Aptitude: Faire la demande à l'administration ( Animagus, Metarmophomage, Etc...etc...)
Affiliation: Pour

MessageSujet: Farewell Brother   Sam 1 Aoû - 22:12



Un éclair perça le ciel au dessus de la tourbière Irlandaise. Pourtant pas d'orage en vue. Les nuages forment un tapis blanc et calme. Mais le silence des pleines est brisé par un long cri. Il vient du haut et descend à vive allure, puis est coupé court lorsque Saïd Wilkes atterrit tête la première dans un coussin de mousse visqueuse. Il s'agite puis sort sa moumoute de sous la verdure en grommelant. Un coup d'œil aux alentours lui suffit pour voir qu'il n'est pas atterrit très loin de sa destination, seulement quelques mètres plus haut dans les airs.
Il grogne mais assez soulagé de ne pas s'être désartibulé autre chose que sa jambe, il clopina en direction du portail du manoir des Wilkes. La porte s'ouvrit à son approche et Saïd y pénétra sans réfléchir. Ôtant et jetant ses habits déjà salit du le sol dans un coin de son étrange studio, il se laissa tomber sur son lit et poussa un long soupir. Ne perdant pas plus de temps, il se releva et pointa sa baguette sur sa jambe. Sauf… qu'il n'avait pas de baguette.
Ses bracelets d'or avaient commencé à émettre une petite lueur mauve mais elle s'éteignit dès que Saïd s'en rendit compte. Relevant les yeux vers ce qui avait si longtemps été sa demeure, il réalisa enfin.

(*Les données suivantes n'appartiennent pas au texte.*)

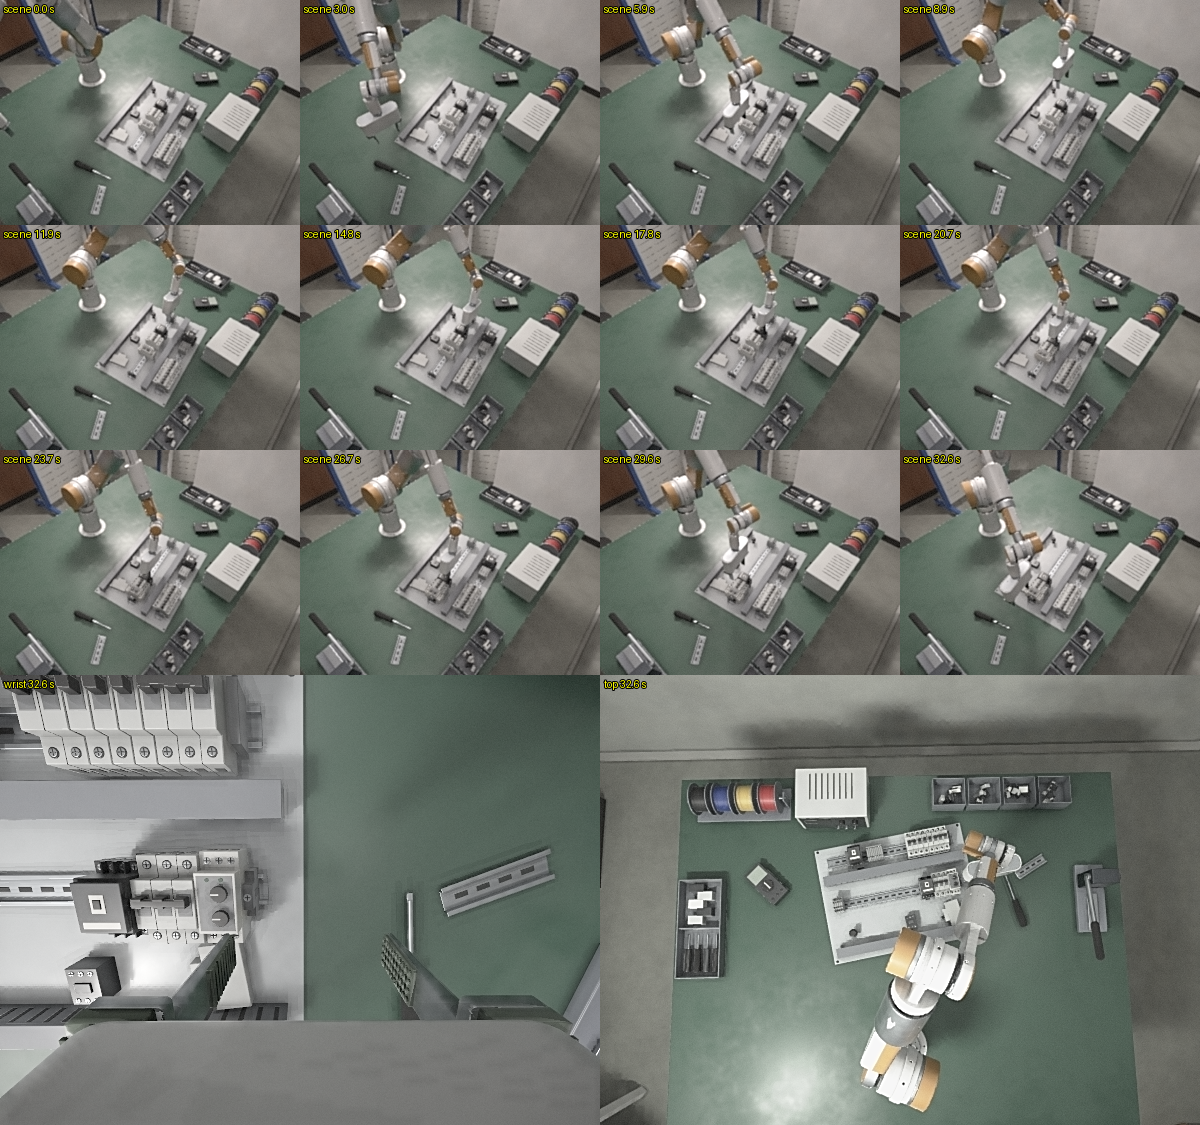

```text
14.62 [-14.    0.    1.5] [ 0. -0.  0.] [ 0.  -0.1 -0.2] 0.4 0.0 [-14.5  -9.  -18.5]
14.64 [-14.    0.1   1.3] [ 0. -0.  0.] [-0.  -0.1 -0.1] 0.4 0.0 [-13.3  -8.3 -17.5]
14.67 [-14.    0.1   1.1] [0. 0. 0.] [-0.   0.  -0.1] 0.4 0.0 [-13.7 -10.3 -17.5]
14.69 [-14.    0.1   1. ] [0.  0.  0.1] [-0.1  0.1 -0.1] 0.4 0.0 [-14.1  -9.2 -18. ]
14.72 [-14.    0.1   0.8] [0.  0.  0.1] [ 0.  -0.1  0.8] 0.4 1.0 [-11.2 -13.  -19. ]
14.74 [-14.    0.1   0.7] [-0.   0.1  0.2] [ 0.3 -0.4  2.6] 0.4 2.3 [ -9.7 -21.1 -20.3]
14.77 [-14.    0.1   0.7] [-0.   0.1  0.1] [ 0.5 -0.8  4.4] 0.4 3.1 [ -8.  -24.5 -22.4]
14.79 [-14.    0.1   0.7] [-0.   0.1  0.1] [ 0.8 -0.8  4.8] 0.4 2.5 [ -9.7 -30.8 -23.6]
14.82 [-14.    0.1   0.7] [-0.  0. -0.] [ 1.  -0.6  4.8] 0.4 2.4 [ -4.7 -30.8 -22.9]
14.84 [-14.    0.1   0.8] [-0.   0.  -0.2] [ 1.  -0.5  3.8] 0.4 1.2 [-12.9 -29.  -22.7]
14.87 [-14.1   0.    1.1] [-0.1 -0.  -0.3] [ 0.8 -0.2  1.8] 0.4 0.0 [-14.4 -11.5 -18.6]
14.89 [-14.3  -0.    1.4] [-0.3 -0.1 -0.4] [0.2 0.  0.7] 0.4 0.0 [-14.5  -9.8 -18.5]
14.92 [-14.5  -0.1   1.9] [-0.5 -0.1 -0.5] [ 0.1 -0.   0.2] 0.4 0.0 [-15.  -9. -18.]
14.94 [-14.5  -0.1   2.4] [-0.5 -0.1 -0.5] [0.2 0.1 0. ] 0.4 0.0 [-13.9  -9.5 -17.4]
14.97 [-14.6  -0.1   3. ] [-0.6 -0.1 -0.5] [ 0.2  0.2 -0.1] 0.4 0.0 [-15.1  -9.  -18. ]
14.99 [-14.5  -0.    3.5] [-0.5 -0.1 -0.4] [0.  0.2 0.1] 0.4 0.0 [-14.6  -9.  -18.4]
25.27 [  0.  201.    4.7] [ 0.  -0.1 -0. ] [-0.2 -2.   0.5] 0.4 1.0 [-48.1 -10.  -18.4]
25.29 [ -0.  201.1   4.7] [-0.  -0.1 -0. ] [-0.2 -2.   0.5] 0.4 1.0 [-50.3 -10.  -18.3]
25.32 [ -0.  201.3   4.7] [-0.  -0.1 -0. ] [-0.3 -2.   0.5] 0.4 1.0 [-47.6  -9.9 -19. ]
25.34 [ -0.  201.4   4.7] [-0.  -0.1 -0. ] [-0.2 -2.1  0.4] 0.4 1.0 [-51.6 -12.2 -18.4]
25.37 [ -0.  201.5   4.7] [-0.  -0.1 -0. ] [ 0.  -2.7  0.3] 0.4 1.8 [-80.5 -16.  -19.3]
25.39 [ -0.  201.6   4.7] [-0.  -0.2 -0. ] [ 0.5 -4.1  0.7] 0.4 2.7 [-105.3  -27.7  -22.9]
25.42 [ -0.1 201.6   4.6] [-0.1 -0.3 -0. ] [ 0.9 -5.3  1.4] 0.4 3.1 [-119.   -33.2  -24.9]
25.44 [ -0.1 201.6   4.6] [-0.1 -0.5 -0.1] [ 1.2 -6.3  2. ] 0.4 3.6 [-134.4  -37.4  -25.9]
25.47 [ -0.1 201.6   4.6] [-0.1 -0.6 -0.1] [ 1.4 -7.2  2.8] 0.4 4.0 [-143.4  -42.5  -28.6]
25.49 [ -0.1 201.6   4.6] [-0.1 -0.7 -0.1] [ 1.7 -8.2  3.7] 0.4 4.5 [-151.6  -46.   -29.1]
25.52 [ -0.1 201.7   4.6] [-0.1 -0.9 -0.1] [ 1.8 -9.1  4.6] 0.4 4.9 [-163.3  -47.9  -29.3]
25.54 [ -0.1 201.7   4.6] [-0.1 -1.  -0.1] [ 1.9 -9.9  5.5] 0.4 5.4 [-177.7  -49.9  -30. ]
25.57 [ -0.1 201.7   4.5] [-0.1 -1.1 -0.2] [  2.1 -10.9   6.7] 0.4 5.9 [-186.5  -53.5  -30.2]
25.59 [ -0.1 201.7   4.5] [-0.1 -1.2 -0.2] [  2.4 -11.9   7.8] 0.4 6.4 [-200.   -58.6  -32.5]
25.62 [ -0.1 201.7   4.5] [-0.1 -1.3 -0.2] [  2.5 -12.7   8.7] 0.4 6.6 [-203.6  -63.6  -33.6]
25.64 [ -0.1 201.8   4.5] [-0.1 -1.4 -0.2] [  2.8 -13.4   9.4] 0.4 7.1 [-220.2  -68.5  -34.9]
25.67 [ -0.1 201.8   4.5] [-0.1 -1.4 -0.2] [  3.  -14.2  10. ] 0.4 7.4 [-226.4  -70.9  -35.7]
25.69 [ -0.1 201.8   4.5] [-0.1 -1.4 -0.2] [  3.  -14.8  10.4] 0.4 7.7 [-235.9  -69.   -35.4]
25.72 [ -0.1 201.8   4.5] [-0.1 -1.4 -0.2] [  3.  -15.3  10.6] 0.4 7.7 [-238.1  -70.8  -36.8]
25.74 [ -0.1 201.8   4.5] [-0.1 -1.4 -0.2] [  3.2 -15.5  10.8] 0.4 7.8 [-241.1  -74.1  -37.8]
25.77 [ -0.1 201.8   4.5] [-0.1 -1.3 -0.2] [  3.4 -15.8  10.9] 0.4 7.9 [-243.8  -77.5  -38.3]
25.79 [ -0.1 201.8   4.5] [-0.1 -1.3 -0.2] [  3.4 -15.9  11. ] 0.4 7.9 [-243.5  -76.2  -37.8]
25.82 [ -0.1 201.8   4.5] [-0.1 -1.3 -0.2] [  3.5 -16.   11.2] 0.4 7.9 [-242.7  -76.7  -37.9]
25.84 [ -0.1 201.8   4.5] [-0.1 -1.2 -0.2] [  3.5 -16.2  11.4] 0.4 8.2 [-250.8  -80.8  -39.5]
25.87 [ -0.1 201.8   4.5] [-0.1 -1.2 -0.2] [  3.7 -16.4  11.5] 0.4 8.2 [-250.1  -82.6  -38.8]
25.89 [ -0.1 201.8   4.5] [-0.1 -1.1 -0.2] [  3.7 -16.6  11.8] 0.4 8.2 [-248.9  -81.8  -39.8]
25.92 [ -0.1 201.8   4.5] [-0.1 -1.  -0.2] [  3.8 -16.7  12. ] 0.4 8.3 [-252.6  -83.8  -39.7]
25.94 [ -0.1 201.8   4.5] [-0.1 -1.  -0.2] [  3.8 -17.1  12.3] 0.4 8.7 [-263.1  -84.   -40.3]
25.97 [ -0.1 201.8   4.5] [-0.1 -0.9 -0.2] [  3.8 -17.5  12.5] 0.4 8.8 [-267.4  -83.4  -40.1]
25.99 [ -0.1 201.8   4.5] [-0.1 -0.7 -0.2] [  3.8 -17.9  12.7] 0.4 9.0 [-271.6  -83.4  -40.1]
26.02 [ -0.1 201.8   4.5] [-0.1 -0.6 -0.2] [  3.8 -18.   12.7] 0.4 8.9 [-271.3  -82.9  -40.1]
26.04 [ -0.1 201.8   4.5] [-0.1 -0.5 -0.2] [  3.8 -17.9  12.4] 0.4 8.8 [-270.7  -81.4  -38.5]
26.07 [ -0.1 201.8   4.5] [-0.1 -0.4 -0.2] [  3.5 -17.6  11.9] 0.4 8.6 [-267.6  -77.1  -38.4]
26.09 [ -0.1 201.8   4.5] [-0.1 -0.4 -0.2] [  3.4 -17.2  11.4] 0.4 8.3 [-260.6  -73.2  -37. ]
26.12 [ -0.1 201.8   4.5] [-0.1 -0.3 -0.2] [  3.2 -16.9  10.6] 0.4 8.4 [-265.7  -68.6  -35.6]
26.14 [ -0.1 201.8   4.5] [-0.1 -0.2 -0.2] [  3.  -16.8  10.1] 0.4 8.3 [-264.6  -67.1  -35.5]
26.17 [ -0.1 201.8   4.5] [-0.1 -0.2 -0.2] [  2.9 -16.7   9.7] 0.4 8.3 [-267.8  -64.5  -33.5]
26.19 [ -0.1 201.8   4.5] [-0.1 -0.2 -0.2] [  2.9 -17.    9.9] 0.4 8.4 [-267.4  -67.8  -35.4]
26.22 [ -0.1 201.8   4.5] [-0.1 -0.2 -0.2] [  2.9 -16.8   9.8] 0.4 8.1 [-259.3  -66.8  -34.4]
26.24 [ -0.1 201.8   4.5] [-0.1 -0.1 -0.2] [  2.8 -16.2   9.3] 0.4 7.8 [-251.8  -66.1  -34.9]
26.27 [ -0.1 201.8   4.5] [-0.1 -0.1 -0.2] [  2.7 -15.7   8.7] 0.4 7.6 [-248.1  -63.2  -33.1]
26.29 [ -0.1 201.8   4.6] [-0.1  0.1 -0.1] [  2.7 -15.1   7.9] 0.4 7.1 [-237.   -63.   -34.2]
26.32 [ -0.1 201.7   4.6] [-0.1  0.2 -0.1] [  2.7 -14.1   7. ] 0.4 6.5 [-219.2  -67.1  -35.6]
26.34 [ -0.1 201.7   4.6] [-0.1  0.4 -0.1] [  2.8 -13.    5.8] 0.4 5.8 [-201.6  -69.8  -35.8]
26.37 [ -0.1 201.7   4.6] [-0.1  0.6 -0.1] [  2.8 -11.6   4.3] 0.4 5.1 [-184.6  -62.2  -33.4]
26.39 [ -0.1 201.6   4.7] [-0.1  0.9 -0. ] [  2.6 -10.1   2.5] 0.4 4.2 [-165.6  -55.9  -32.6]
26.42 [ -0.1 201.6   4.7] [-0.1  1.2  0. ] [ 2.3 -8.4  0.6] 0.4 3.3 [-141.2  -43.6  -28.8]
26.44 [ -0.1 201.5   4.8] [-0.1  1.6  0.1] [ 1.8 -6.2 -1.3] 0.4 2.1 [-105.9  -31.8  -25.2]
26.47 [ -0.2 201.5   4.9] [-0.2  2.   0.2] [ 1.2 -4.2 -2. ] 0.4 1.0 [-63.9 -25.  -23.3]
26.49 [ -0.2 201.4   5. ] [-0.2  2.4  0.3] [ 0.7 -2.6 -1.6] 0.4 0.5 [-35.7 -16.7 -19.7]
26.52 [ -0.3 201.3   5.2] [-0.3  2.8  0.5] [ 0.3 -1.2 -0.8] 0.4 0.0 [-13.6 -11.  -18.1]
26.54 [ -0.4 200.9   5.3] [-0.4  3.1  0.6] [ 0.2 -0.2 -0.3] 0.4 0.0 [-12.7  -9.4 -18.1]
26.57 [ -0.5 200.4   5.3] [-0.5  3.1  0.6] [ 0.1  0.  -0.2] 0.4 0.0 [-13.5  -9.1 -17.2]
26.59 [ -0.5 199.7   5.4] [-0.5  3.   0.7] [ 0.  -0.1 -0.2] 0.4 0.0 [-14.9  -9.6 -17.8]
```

Cela faisait plus de quinze ans qu'il n'était pas rentré chez lui.


Rien avait changé depuis ou en tout cas, il n'avait pas assez l'œil pour le détail pour remarquer quoi que ce soit. Tout lui était paru si normal et habituel qu'il en frissonna. C'était comme si sans s'en rendre compte, il avait plongé tête la première dans une baignoire remplie de son passé.
La dernière fois qu'il s'était trouvé ici, la guerre battait encore son plein. Il était resté une nuit sans parvenir à trouver le sommeil. Fixant le plafond, il avait tenté de savoir ce qu'il devait faire de Zoya. La laisser mourir ? Tenter de la sauver ? Finalement il n'était parvenu qu'à s'énerver un peu plus tout seul. L'instinct avait très bien choisit pour lui au moment où ses yeux s'étaient posés sur elle.
Tout ça paraissait si lointain aujourd'hui. La guerre, les mangemorts, c'était comme une bêtise de plus dans son long palmarès de conneries. Pourtant à cause de ça, il avait perdu quinze ans de sa vie. Il avait perdu son ambition de chier sur le sorcier le plus puissant. Il avait perdu un fils.
Observant un peu plus là où il avait vécu ses derniers moments d'homme de guerre, Saïd se rendit lentement compte du temps qui s'était écoulé sans lui. Les posters, les photos, les habits, les gadgets et même les meubles qui lui avaient paru plutôt moderne à l'époque semblaient un peu rétro, passés de mode, anciens. Quel âge avait-il, lui ? Il soupira de résignation avant de réellement terminer le calcul.
Se porter un peu plus sur le futur l'aidait à ne pas prêter trop d'attention aux regrets. Cela n'empêchait pas qu'il aurait aimé avoir un peu plus de temps devant lui et peut-être un peu moins derrière. Évitant de trop y songer, il se reconcentra sur sa blessure qu'il s'efforça de soigner au mieux avec sa nouvelle magie.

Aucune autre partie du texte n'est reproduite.